When Containers Are Overkill

Containers are powerful but add complexity. For simple applications, they might be unnecessary:

  • Single-developer projects with simple deployment
  • Fully managed platforms (Vercel, Render) that handle deployment
  • Applications that don't change frequently
  • Teams without operations experience

If your deployment process is "push button, done," containers might not add value. If deployment is complex (multiple services, custom configurations), containers shine.

Tip
Docker is standard in professional development. Even if you don't use it for production, learning Docker helps you understand infrastructure and improves deployment discussions with DevOps teams.

Common Docker Mistakes

Running as root. By default, Docker runs as root inside containers. This is a security risk. Run as a non-root user whenever possible:

RUN useradd -m appuser
USER appuser

Storing state in containers. Container data is ephemeral. If your app needs persistent data (logs, uploads), use volumes or external storage.

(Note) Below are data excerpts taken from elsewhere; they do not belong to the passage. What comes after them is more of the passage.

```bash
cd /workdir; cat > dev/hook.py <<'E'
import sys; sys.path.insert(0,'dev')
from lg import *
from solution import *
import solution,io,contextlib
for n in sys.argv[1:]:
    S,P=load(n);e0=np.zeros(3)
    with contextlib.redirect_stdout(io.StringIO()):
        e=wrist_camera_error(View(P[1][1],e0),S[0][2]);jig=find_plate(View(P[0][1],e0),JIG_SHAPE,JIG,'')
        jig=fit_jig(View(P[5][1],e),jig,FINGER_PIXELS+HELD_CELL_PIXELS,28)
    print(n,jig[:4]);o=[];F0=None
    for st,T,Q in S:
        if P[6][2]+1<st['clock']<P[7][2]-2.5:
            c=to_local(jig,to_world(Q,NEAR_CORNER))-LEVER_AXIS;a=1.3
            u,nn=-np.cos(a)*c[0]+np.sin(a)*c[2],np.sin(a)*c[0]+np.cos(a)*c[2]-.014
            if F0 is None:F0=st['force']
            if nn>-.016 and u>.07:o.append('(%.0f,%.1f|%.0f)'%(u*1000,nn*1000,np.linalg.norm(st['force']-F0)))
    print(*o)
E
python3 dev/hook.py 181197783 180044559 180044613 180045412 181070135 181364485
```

Ignoring Docker build context. Docker sends the entire directory to the build context. Exclude large files and sensitive data with .dockerignore.

Docker in CI Pipelines

Continuous integration systems often build and test Docker images automatically. Push code → GitHub Actions builds Docker image → tests run in container → image pushed to registry → deployed to production. This ensures every deployment uses a tested, versioned image.

The Reality

Docker has become the standard in professional development. Most companies use containers in some form. Understanding containers is now a basic requirement for full-stack developers.

Don't over-engineer early. If you're building something simple, a managed platform might be faster than containers. But as applications grow, containerization becomes invaluable for consistency and reproducibility.